石塔の中の左手後ろの方に、「道路改修記念」と書かれた碑がある。昭和59(1984)年に、御殿峠に通じる道を補修した改修工事の完成を記念して建てたもので、ここから下の道はこの時の改修工事で舗装された。

絹の道を御殿橋の方に5分ほど下っていくと、左手に「絹の道資料館」がある。鑓水の代表的な生糸商人の一人で石垣大尽と称された八木下要右衛門の屋敷の跡地である。石垣の石は相模川から馬の背に乗せて運んだと言われる。

八木下要右衛門の屋敷は、異国人がしばしば訪れたために「異人館」と呼ばれた入り母屋風の屋根をもつ家で、記念館はその母屋を復元するように作られたものだ。豪壮な建物だったことが想像される。

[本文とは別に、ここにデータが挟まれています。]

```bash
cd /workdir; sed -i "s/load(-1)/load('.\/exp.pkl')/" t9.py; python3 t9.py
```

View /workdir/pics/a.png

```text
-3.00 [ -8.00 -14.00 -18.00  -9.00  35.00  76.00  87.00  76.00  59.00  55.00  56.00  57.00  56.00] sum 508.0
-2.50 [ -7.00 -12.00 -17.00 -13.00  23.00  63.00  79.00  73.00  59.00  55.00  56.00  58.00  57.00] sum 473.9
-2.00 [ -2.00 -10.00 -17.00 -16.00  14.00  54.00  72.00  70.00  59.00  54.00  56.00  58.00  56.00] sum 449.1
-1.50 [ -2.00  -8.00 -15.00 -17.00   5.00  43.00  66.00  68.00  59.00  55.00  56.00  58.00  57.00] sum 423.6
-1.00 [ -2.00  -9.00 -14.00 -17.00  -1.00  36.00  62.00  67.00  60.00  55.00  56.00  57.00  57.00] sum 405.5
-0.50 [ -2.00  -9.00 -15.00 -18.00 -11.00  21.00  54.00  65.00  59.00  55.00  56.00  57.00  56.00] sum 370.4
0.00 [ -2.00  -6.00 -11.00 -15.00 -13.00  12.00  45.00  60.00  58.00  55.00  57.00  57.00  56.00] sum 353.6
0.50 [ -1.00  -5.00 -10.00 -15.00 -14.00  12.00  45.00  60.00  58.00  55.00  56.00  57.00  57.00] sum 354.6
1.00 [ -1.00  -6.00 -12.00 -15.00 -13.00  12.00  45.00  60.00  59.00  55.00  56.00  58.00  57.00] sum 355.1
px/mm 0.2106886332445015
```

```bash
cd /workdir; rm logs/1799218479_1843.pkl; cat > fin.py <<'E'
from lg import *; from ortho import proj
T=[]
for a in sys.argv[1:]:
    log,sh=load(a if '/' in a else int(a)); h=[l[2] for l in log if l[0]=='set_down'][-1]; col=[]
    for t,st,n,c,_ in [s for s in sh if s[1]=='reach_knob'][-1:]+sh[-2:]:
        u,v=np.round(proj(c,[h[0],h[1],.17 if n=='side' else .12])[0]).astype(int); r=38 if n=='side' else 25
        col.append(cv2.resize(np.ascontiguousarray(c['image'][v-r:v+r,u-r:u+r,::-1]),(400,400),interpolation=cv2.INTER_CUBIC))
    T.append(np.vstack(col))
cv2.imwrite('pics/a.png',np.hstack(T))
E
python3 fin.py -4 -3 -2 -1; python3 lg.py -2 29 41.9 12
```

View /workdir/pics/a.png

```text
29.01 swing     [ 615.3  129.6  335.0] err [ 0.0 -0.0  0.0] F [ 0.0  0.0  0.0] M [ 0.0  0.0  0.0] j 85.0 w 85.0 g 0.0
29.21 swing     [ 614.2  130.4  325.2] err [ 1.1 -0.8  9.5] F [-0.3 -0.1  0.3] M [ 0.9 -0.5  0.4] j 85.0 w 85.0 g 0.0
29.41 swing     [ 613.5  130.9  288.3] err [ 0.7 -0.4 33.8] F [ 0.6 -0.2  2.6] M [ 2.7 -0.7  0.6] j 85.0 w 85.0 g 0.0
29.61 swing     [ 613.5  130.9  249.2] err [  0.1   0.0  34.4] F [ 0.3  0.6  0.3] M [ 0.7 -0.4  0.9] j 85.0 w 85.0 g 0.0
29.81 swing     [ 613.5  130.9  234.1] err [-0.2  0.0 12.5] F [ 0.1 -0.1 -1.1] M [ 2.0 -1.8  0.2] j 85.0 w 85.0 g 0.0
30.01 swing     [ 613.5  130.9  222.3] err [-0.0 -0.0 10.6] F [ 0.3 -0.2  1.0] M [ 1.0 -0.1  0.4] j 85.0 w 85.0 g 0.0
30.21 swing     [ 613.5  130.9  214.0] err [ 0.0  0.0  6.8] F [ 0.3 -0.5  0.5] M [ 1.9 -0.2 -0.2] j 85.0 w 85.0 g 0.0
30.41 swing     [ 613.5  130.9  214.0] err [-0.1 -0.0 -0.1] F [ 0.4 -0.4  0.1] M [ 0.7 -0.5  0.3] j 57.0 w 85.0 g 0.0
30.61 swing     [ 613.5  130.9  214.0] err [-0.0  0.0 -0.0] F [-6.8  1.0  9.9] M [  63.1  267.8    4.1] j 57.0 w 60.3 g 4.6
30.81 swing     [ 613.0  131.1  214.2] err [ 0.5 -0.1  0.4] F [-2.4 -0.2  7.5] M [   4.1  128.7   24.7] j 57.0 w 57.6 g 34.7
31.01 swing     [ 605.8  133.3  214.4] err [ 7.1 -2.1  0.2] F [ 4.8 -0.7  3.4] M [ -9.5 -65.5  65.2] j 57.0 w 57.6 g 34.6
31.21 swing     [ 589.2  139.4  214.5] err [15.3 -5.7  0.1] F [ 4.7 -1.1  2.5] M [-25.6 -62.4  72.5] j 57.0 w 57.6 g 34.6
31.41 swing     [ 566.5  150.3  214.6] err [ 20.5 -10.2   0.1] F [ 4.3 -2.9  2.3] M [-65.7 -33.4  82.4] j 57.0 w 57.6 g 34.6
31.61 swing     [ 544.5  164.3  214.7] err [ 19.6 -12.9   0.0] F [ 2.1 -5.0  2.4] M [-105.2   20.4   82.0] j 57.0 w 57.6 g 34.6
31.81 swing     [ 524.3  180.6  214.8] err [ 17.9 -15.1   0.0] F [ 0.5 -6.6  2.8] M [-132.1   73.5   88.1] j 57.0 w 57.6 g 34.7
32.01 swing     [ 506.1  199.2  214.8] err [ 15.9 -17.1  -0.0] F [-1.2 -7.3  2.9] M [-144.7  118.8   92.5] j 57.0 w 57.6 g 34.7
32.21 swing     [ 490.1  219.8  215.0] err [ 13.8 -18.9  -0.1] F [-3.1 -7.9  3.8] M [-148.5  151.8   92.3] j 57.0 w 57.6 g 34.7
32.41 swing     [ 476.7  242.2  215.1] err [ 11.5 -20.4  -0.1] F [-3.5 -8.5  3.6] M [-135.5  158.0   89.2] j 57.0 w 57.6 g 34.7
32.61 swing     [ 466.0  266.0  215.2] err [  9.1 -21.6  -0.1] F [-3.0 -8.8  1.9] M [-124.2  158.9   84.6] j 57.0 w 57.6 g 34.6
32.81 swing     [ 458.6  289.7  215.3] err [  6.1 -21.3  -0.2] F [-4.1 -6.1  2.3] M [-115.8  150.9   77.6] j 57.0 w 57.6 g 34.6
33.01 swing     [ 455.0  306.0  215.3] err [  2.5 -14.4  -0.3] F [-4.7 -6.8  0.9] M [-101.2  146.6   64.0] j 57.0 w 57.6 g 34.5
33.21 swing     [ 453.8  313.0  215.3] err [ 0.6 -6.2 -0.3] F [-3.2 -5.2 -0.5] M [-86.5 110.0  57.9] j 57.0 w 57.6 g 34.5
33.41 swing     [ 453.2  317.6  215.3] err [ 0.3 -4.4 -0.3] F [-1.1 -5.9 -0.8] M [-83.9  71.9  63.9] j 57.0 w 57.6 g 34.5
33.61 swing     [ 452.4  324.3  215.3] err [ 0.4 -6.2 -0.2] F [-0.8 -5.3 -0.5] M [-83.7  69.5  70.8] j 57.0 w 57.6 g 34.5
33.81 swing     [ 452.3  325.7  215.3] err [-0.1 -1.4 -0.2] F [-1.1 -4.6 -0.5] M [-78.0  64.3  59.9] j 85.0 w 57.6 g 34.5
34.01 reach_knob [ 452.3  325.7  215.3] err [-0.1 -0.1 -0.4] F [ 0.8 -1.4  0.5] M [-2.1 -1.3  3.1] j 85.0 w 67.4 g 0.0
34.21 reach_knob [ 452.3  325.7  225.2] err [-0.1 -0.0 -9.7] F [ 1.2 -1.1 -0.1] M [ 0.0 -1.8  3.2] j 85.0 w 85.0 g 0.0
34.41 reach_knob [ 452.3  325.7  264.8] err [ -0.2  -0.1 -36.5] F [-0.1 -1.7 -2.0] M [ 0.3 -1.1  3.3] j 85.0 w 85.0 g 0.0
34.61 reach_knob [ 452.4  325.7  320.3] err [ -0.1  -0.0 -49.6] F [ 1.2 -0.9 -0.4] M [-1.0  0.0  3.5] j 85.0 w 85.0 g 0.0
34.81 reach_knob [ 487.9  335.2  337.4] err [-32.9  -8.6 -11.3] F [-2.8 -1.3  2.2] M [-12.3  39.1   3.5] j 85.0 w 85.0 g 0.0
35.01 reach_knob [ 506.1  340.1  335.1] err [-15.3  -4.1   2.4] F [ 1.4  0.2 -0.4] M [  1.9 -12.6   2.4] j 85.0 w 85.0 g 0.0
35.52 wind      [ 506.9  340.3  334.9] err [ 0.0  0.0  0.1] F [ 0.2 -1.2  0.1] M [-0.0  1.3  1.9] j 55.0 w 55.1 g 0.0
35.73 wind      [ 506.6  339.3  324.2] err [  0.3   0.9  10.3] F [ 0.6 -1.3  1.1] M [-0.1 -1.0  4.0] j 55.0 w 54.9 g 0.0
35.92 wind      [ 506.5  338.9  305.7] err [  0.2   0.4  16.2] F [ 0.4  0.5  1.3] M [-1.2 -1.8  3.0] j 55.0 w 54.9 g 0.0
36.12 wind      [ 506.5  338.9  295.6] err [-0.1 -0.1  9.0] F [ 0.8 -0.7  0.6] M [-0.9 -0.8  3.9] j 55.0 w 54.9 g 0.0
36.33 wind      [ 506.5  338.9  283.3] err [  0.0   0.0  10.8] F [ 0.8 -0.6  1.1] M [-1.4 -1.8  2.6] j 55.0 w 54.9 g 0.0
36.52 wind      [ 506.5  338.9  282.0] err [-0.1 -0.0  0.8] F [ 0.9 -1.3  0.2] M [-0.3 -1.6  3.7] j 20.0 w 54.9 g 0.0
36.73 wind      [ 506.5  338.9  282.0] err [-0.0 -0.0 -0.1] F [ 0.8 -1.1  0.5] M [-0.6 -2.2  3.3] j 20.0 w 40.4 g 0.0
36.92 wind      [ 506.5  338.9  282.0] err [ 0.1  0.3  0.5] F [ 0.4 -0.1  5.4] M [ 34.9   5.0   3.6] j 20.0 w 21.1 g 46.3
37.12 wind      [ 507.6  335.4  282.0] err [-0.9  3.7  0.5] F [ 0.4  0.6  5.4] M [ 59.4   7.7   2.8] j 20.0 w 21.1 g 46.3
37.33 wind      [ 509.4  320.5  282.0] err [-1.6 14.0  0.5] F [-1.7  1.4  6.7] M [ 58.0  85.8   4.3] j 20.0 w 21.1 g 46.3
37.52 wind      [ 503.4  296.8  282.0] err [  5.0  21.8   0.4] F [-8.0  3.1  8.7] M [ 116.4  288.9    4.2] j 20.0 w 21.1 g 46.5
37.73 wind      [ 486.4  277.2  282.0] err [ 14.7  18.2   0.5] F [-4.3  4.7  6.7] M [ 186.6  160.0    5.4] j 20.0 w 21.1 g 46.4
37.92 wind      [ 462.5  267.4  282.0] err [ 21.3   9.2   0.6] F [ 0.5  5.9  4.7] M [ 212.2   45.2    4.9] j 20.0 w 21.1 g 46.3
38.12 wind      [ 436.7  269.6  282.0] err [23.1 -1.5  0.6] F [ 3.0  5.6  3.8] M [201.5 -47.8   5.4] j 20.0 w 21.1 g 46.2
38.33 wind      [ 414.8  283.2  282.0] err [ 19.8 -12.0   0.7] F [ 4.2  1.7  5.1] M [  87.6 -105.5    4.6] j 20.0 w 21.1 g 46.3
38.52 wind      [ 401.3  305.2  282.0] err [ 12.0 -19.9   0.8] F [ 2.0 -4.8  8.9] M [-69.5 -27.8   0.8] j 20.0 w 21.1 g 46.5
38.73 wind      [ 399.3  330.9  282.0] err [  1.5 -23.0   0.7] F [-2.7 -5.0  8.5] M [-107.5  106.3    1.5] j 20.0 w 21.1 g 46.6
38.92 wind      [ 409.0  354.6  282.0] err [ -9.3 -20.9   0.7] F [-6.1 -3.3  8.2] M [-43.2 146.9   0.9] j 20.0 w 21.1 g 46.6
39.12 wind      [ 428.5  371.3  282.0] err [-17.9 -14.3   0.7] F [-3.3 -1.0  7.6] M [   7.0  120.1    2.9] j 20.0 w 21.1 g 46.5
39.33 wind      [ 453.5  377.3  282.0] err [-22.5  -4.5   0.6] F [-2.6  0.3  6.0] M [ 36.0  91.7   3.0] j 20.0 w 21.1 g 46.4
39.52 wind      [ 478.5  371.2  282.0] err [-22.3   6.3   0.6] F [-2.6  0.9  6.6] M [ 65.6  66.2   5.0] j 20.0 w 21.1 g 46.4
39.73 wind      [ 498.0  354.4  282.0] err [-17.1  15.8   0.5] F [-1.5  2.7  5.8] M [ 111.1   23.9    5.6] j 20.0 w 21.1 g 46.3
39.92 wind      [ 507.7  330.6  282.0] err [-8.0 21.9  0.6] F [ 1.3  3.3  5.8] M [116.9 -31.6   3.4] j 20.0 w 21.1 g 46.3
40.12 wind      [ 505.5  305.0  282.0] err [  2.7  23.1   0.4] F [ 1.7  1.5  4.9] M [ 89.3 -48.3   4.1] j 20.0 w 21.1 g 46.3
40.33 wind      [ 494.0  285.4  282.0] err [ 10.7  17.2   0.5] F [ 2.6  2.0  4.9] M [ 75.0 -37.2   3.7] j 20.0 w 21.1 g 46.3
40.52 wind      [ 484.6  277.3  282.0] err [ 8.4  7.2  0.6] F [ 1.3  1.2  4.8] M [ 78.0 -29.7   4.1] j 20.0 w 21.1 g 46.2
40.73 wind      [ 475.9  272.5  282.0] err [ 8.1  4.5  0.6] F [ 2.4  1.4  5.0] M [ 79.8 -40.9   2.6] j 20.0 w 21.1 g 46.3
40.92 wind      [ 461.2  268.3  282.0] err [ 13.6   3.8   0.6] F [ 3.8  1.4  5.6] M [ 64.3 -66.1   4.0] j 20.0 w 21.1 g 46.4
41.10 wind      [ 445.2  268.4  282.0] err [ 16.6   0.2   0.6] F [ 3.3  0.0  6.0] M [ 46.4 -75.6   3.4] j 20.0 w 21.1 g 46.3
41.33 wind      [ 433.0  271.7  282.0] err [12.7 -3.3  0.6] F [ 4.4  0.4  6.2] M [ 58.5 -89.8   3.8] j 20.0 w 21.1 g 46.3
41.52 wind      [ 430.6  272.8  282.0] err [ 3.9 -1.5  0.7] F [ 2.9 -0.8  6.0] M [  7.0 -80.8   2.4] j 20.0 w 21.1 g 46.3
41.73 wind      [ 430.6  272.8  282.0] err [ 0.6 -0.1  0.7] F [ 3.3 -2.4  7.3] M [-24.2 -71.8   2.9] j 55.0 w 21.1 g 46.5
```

中に入ってみよう。ここには、絹の道や鑓水商人の活躍の跡、さらには当時の養蚕の様子などの資料が、パネルなどで展示されている。

馬の背に乗せて荷駄を積んだ鞍も展示されている。この鞍の左右に、1個9貫(33.75kg)の生糸を4個(135kg)積んで山道を運んだ。見学は無料なので、ここでざっと絹の道について勉強させていただこう。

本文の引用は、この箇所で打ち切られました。